Everyone has a story & most just want to share that story. Every day we are meeting people we would normally have no contact with & I am finding that kind souls can inhabit strange physical bodies of all ages & relaxed conversation over afternoon drinks, lazing in a hot artesian pool or just standing at a windswept roadside rest area in the desert, can calm the soul & act like a soothing mental balm.
It is these things we miss when we leave these people behind & move on.
On the bright side, we know we are going to find more interesting people today, that will touch our lives in many different ways.

I have noticed there are many ladies, in our age group, traveling this country alone. They usually have a motor home, probably because they are easier to handle solo. These ladies have lost their life partners & are on the road, often for years at a time or even permanently, having traded their homes & associated memories, for a nomadic existence that lets their souls lightly touch others & never form deep bonds.
They have a pervasive sense of sadness, melancholy & resignation. They are always lovely to speak with & often travel with a pet.
I call them ‘The Ladies Of The Road’.

While here, we had afternoon entertainment by 2 ladies, Mal & Sue. They are comedians & bush poets & have been performing every afternoon here in the caravan park.
We have attended their show for 3 days in a row, as have many other people & it is never the same twice & always enjoyable. They are sensitive lovely ladies. On leaving their last show yesterday afternoon Sue found Yvonne in the departing crowd & gave her a hug & a kiss & wished her well, it brought a lump to my throat & even now sends shivers down my back. We had never before spoken & they did this to no one else the whole time we were there.

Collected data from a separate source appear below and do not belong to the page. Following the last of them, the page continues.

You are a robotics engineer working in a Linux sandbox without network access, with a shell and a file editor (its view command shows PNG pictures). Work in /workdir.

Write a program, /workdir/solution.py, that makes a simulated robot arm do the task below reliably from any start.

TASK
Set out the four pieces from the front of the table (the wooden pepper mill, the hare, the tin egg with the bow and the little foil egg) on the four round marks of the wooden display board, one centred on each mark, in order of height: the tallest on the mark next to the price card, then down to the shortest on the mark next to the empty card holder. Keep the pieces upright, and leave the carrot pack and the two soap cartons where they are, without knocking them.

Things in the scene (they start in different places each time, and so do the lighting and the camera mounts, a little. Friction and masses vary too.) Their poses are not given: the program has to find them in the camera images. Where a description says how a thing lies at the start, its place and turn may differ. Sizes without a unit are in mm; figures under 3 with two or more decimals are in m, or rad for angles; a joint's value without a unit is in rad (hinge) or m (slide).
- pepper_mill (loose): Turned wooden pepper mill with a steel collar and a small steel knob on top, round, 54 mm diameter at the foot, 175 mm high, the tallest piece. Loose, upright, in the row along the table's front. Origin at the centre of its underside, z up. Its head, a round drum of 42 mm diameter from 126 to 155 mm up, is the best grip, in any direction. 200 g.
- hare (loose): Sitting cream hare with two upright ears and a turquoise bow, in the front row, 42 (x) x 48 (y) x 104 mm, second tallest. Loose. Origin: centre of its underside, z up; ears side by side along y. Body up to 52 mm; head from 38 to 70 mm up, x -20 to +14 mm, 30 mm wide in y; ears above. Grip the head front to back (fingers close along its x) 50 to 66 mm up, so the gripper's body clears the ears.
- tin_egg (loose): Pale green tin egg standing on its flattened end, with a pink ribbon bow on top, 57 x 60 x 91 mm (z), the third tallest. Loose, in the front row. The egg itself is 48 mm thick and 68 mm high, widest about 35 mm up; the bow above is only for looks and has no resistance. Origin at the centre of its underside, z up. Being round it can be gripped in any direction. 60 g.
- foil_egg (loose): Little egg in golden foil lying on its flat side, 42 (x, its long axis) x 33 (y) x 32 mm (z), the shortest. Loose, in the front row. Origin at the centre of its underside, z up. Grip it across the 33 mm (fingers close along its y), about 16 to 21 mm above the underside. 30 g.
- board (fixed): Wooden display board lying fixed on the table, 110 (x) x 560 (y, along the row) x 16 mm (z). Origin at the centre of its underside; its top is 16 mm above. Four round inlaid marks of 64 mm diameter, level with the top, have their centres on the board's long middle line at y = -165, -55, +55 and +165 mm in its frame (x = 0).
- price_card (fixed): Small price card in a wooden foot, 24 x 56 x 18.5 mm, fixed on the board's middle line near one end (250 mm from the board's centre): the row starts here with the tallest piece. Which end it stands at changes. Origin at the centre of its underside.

Maybe I should start collecting the stories & feelings we are discovering & put them in a book.
It would be a great way to put people to sleep at night.
“Bedtime Stories For Grown Ups”



 The very hot artesian pools opposite the caravan park. We soaked in these steaming hot waters at night, after dinner, as did many others.


 Opal, what makes Lightning Ridge famous. It is also the only place in the world that produces the valuable black opal.


                                   The house built of bottles that contains plenty of old junk.





              Yvonne Noodling for opal in a mullock heap. We found quite a few worthless bits.


                                                                 Bottle house.


                                                             A modern new rustic style.


                 Ron Murray Gallery, really great but no pictures allowed inside.


                                 Outside the gallery, we explored the town by bike.


                                  Night time, after dinner entertainment at the hot artesian pools.


 Surrounding the town the scene is similar to Coober Pedy, with gazillions of  vertical open shafts that disappear into the bowels of the earth. Walking here at night can easily be a fatal pastime.


              A corrugated iron church at the diggings, surrounded by shafts.


                                               There are a few open cut workings.


                   There are plenty of these, dug by hand hundreds of feet through the rock.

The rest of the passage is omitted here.